After working together for so long, there is still some tacit understanding, and he was convinced by me.

He propped his head pretending to be frustrated and said, "Oh, the first time I confessed to someone, I was rejected, and we are not together yet, so you can use the example after separation to piss me off, Jia Ru, too. I lost to you."

I smiled smugly: "I didn't learn this from you, it's not right about people."

He stared angrily: "Did I teach you this? And it's still used on me!"

"I didn't teach it, it's because I have a high level of comprehension."

"Come on, you still dare to flirt in front of me." Xiao Dong complained, and waved his hands at me in disgust, "It's alright, alright, go out, I'm making trouble when I see you."

I smiled and got up.

I understand that Xiao Dong is trying to resolve the embarrassment by joking around, if I reject him, he will feel ashamed and frustrated to some extent.Actually speaking from the bottom of my heart, I really thought about it after I bumped into Zhou Yu on the day he suggested it, otherwise I wouldn't have mentioned it to Zhou Yu.

The main reason is that other people don’t have the power to deter Zhou Yu, but if I talk nonsense about going to his side, it’s not a big deal, and I will kill them in minutes, just like my first nominal ex-husband Chen Huan.After being taught by him that time, I never saw Chen Huan again, and of course I didn't miss the past.

As for Xiao Dong, Zhou Yu has been hostile since he met me again. This is an animal's instinctive defense against crisis awareness.He felt that the relationship between Xiao Dong and me was not simple, even though he knew that I had nothing to Xiao Dong, he was still on guard.

So when I put forward Xiao Dong's proposal that night, Zhou Yu couldn't restrain his emotions, which may have caused the subsequent car accident.I have analyzed it carefully, and there is an element of anger in me, and I also have the desire to completely end it.

What Xiao Dong said is right, only by starting over can we let go of the past.And this restart cannot be with Zhou Yu, I am not qualified to start over with him.

And this thought disappeared after I found out that I was pregnant.
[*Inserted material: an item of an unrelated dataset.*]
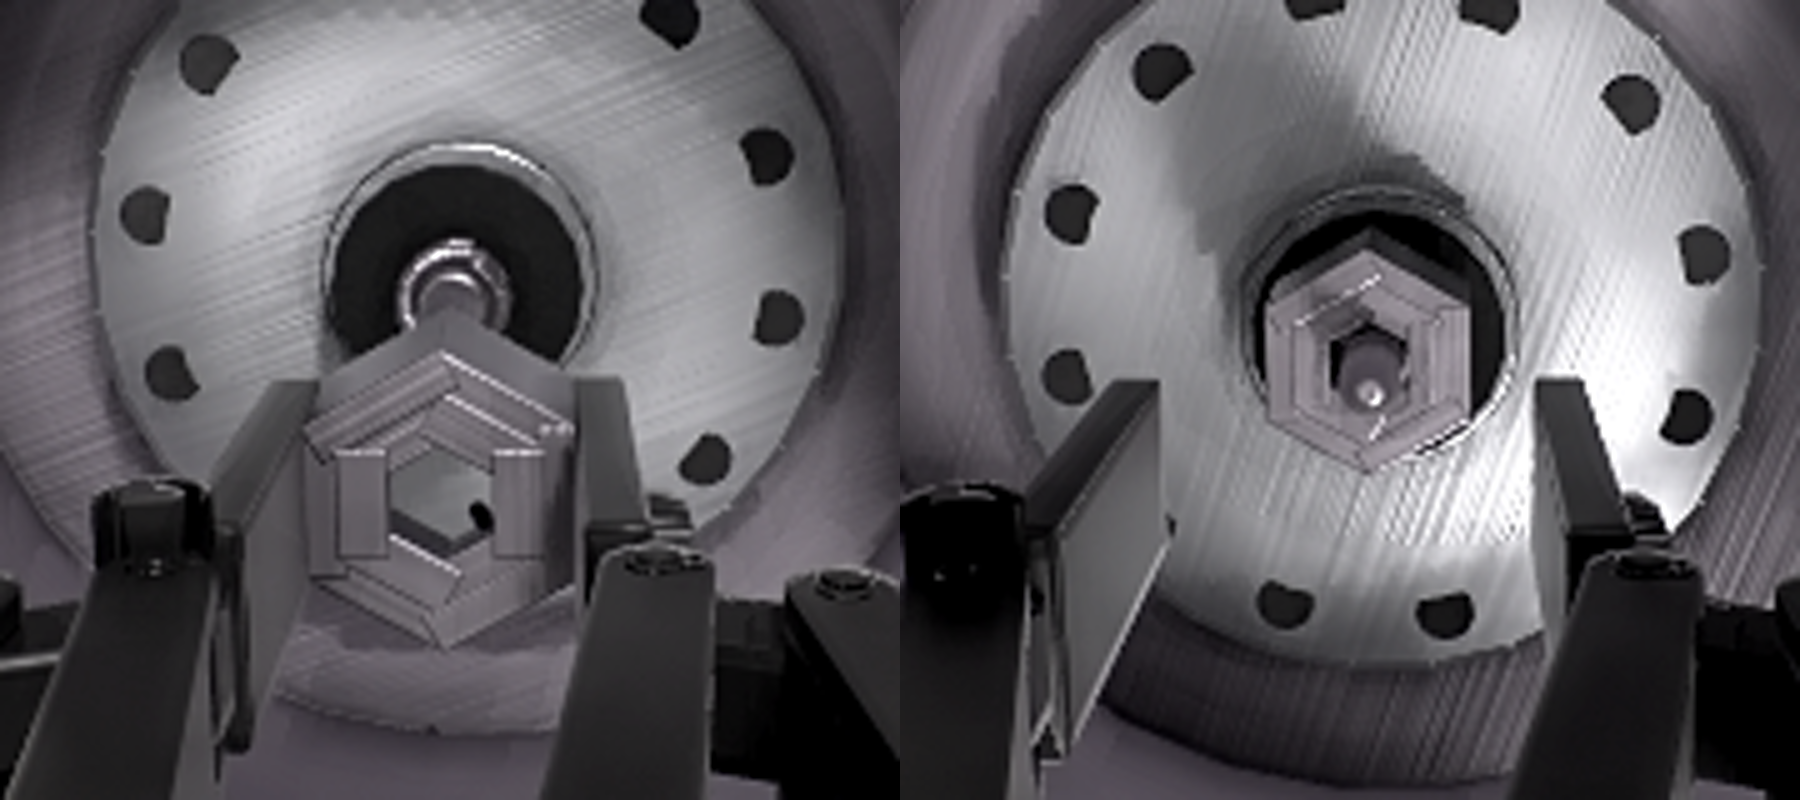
If I said that before, I might still be able to make this decision because of Xiao Dong's friendship with me, but after that I couldn't.This is no longer just about me and him, but also involves many other factors.

It's like Xiao Dong suggested to me for two reasons: one is that I work with him, there will be no friction and conflicts in business affairs, and we trust each other; the other is that his parents are currently retired teachers and want to have a grandson as soon as possible .

The former and I can indeed communicate with him, but the latter is obviously impossible.In addition, having a child and not having a child are two different things, no matter how generous Xiao Dong is, it is impossible for him not to mind that I have someone else's child.